Acresce que, no mesmo âmbito territorial, o país tem associações empresariais, parques industriais e grupos empresariais que precisam urgentemente de fazer a sua prova de vida, de se recapitalizar e rejuvenescer e demonstrar que não são meros simulacros, mas verdadeiros projetos empresariais.
A triangulação entre estas três entidades – as comunidades intermunicipais, os institutos politécnicos e universidades e as associações empresariais – poderia dar origem e estar na base de “um pacto ou convenção de desenvolvimento territorial” para o nível NUTS III/ CIM”, com o objetivo de comprometer as três entidades num projeto de desenvolvimento regional para o atual período de programação, que termina em 2020 e o próximo até 2026.
Esta convenção de desenvolvimento territorial para o nível NUTS III/CIM seria concebida e praticada no interior do programa de desenvolvimento regional da NUTS II e só nesse contexto encontraria justificação suficiente.
De resto, e no quadro de uma filosofia política de contratos de desenvolvimento territorial, o governo central “seria convidado” a apresentar uma proposta de reforma da administração regional e local, sob a forma de uma lei-quadro da descentralização político-administrativa, onde o nível NUTS II seria constituído como a sede apropriada para uma nova racionalidade e inteligência territoriais, em especial, naquilo que são hoje as missões e as funções das comissões de coordenação e desenvolvimento regional e, bem assim, dos serviços regionais em geral, no sentido da formação de um executivo regional com um mandato que poderia ser expresso, por exemplo, através de uma resolução do conselho de ministros após parecer favorável do Conselho Regional para o efeito.
Nesta sequência, um contrato assinado com a administração central firmaria os termos da convenção de desenvolvimento territorial; para dar corpo ao projeto seria utilizado o instrumento ITI (investimento territorial integrado), tal como está previsto nos normativos para este período de programação.

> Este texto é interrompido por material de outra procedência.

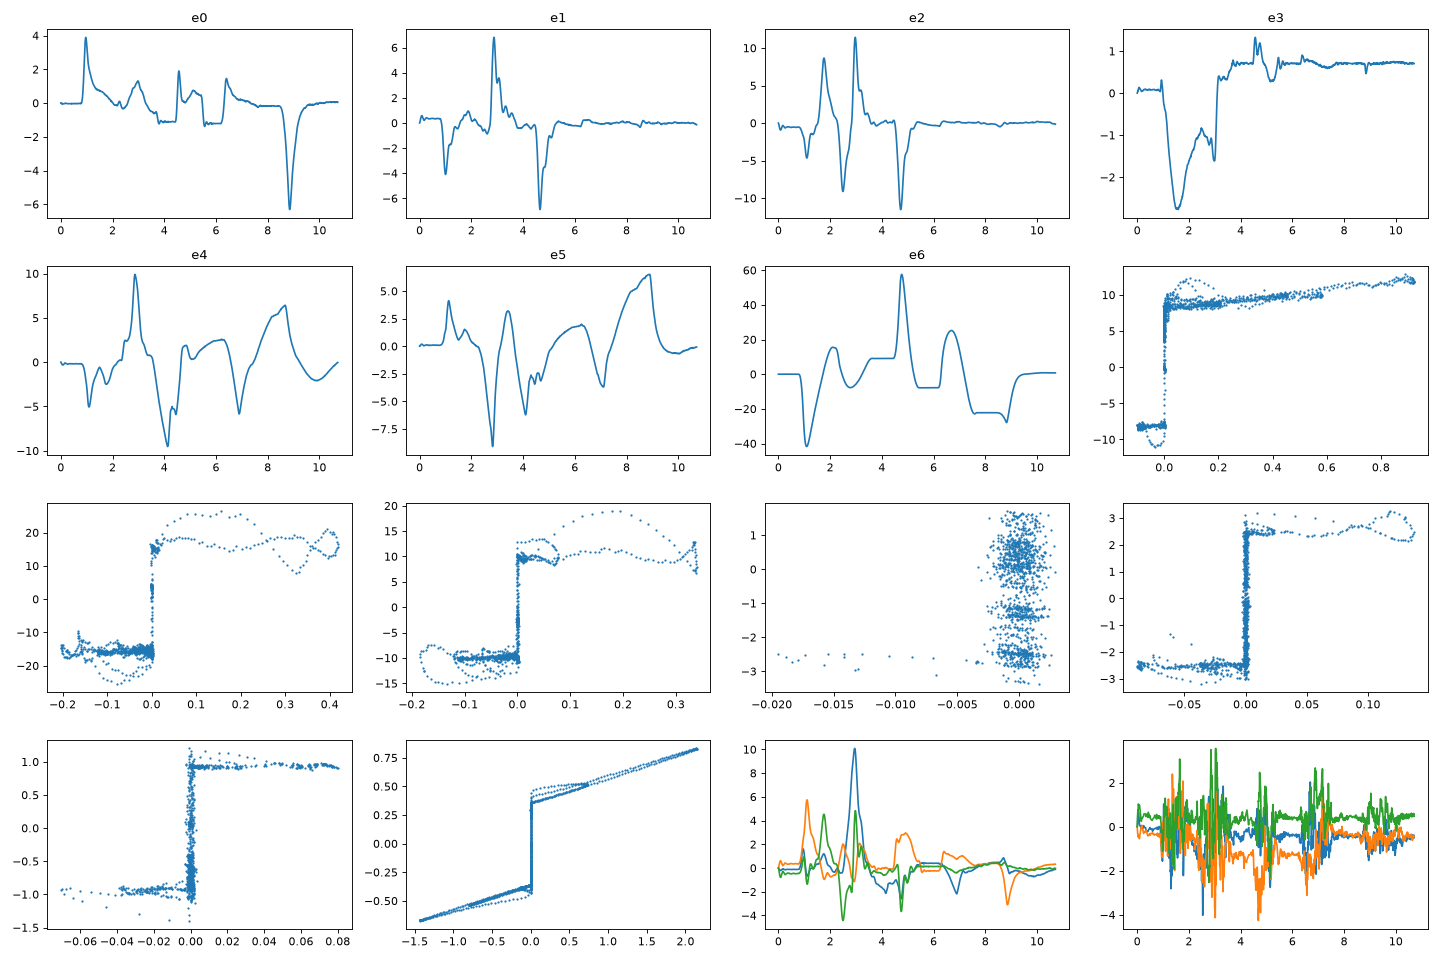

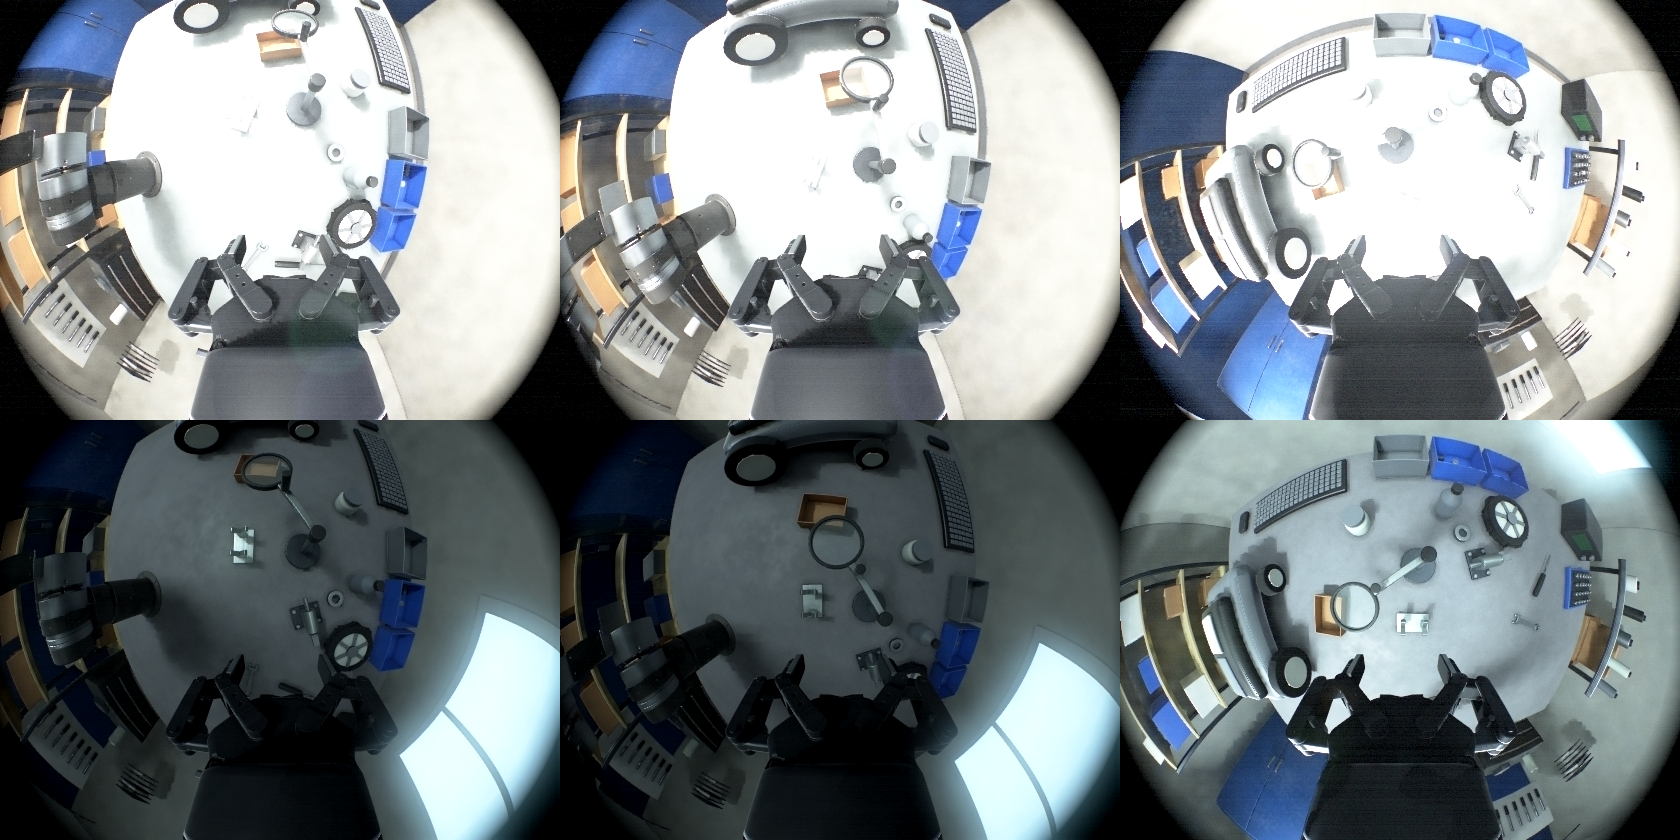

Para levar a cabo o projeto de desenvolvimento e a implementação do ITI, seria criada uma “governança dedicada” com base nos três principais parceiros promotores e, para esse efeito, criado um ator-rede capaz de dar corpo a uma estrutura de missão dotada de competências executivas no território da CIM/NUTS III.
No mesmo contrato de desenvolvimento territorial, ficariam os três promotores principais obrigados à apresentação de uma proposta de reforma da administração multilocal da CIM que considerasse não apenas uma nova estrutura de utilities para o território-rede em construção como uma institucionalidade adaptada ao projeto de desenvolvimento em ordem à formação de novos bens comuns territoriais.
Finalmente, no âmbito desta filosofia de contratos de desenvolvimento para territórios-rede de nível NUTS III/CIM, o governo central proporia um quadro legal e financeiro de incentivos adequado à construção desta administração dedicada e à formação de redes de cooperação e extensão empresariais atendendo ao universo de microempresas que constituem o tecido empresarial do interior do país.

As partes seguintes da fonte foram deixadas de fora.